Philosophe Alain

Le site de référence sur le philosophe français Emile Chartier, dit Alain (1868-1951), par l’Association des Amis d’Alain, fondée par ses proches après sa mort.

Le site de référence sur le philosophe français Emile Chartier, dit Alain (1868-1951), par l’Association des Amis d’Alain, fondée par ses proches après sa mort.

Natures crocodiliennes

« La Destinée, disait Voltaire, nous mène et se moque de nous. » Ce mot m’étonne de cet homme-là qui fut si bien lui-même. Le destin extérieur agit par des moyens violents ; il est clair que la pierre ou l’obus écrasera un Descartes aussi bien. Ces forces peuvent nous effacer tous de la terre en un moment. Mais l’événement, qui tue si aisément un homme, n’arrive pas à le changer. J’admire comme les individus vont à leur fin, et comme ils font occasion de tout ; comme un chien, de la poule qu’il mange, fait de la viande de chien et de la graisse de chien, ainsi l’individu digère l’événement. Cette constance à vouloir, qui est propre aux natures fortes, finit toujours par trouver passage, dans le changement de toutes choses, où il y a de tout. Le propre de l’homme fort est de marquer toutes choses de son sceau. Mais cette force est plus commune que l’on ne croit. Tout est vêtement pour l’homme, et les plis suivent la forme et le geste. Une table, un bureau, une chambre, une maison sont promptement rangés ou dérangés selon la main. Les affaires suivent, grandes ou petites ; et nous disons qu’elles sont heureuses ou malheureuses selon un jugement extérieur ; mais l’homme qui les conduit bien ou mal fait toujours son trou selon sa forme, comme le rat. Regardez bien ; il a fait ce qu’il a voulu.

« Ce que jeunesse désire, vieillesse l’a en abondance. » C’est Goethe qui cite ce proverbe au commencement de ses mémoires. Et Goethe est un brillant exemple de ces natures qui façonnent tout événement selon leur propre formule. Tout homme n’est pas Goethe, il est vrai ; mais tout homme est soi. L’empreinte n’est pas belle, soit ; mais il la laisse partout. Ce qu’il veut n’est pas quelque chose de bien relevé ; mais ce qu’il veut, il l’a. Cet homme, qui n’est point Goethe, aussi ne voulait point l’être. Spinoza, qui a saisi mieux que personne ces natures crocodiliennes, invincibles, dit que l’homme n’a pas besoin de la perfection du cheval.
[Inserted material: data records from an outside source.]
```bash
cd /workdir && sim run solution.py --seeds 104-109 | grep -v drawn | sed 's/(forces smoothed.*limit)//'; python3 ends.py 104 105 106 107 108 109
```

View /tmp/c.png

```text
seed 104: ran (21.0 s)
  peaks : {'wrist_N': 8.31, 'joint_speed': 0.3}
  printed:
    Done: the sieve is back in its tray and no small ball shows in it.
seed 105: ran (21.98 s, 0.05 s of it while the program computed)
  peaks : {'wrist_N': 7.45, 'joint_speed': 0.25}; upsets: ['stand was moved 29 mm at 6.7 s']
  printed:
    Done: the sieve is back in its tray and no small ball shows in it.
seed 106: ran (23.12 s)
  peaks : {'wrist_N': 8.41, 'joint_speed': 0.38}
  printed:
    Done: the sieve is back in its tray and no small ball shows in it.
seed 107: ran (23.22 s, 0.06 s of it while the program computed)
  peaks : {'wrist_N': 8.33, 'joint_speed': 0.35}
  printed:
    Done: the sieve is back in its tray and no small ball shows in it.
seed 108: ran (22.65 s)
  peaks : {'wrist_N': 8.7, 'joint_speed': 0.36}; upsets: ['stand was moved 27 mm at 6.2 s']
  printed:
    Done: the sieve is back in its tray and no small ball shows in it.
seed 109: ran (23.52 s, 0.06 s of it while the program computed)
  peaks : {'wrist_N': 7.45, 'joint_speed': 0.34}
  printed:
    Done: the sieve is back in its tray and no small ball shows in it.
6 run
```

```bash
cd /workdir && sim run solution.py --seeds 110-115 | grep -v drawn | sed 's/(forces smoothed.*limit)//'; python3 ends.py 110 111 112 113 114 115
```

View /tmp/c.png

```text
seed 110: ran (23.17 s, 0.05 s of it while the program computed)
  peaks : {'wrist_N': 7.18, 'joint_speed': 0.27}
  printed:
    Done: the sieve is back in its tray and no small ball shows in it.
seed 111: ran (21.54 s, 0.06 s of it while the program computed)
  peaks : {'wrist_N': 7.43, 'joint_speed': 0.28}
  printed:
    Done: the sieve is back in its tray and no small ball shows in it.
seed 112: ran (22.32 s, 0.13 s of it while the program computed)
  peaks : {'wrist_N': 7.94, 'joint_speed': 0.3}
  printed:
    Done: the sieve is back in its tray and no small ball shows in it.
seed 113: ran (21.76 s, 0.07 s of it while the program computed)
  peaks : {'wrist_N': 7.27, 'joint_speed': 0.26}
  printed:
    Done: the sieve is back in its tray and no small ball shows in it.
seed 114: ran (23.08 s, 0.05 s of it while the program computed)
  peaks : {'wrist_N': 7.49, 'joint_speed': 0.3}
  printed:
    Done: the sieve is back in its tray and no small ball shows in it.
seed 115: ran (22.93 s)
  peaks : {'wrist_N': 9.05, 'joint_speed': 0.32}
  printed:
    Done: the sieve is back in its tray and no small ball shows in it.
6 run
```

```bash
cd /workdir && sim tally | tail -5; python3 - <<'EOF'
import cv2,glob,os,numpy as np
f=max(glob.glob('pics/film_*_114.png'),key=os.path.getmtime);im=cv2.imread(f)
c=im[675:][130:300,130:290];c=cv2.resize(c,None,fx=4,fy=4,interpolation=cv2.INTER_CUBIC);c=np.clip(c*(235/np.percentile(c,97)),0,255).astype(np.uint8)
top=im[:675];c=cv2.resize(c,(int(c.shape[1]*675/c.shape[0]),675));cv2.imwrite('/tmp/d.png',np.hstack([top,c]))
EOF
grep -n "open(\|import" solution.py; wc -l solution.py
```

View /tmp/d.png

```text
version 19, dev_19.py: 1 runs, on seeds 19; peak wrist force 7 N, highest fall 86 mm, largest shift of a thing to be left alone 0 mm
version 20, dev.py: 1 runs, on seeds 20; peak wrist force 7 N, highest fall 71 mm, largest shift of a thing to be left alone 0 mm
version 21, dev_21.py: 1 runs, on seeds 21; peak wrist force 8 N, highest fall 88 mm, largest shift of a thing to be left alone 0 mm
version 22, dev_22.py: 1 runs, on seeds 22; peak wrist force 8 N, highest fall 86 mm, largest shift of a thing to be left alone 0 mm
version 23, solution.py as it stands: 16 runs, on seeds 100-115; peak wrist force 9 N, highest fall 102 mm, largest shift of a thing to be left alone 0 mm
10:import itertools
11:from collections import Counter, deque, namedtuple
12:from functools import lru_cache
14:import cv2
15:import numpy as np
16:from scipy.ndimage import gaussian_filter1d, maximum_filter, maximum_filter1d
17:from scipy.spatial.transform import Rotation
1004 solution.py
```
De même aucun homme n’a usage de la perfection de Goethe. Mais le marchand, partout où il est, et aussi bien sur des ruines, le marchand vend et achète, l’escompteur prête, le poète chante, le paresseux dort. Beaucoup de gens se plaignent de n’avoir pas ceci ou cela ; mais la cause en est toujours qu’ils ne l’ont point vraiment désiré. Ce colonel, qui va planter ses choux, aurait bien voulu être général ; mais, si je pouvais chercher dans sa vie, j’apercevrais quelque petite chose qu’il fallait faire, et qu’il n’a point faite, qu’il n’a point voulu faire. Je lui prouverai qu’il ne voulait pas être général.

 

Johann Heinrich Wilhelm Tischbein (1751-1829): Goethe dans la campagne romaine (détail), 1787, Musée Städel, Francfort-sur-le-Main.

Je vois des gens, qui, avec assez de moyens, ne sont arrivés qu’à une maigre et petite place. Mais que voulaient-ils ? Leur franc-parler ? Ils l’ont. Ne point flatter ? Ils n’ont point flatté et ne flattent point. Pouvoir par le jugement, par le conseil, par le refus ? Ils peuvent. Il n’a point d’argent ? Mais n’a-t-il pas toujours méprisé l’argent ? L’argent va à ceux qui l’honorent. Trouvez-moi seulement un homme qui ait voulu s’enrichir et qui ne l’ait point pu. Je dis qui ait voulu. Espérer ce n’est pas vouloir. Le poète espère cent mille francs ; il ne sait de qui ni comment ; il ne fait pas le moindre petit mouvement vers ces cent mille francs ; aussi ne les a-t-il point. Mais il veut faire de beaux vers. Aussi les fait-il. Beaux selon sa nature, comme le crocodile fait ses écailles et l’oiseau ses plumes. On peut appeler aussi destinée cette puissance intérieure qui finit par trouver passage ; mais il n’y a de commun que le nom entre cette vie si bien armée et composée, et cette tuile de hasard qui tua Pyrrhus. Ce que m’exprimait un sage, disant que la prédestination de Calvin ne ressemblait pas mal à la liberté elle-même.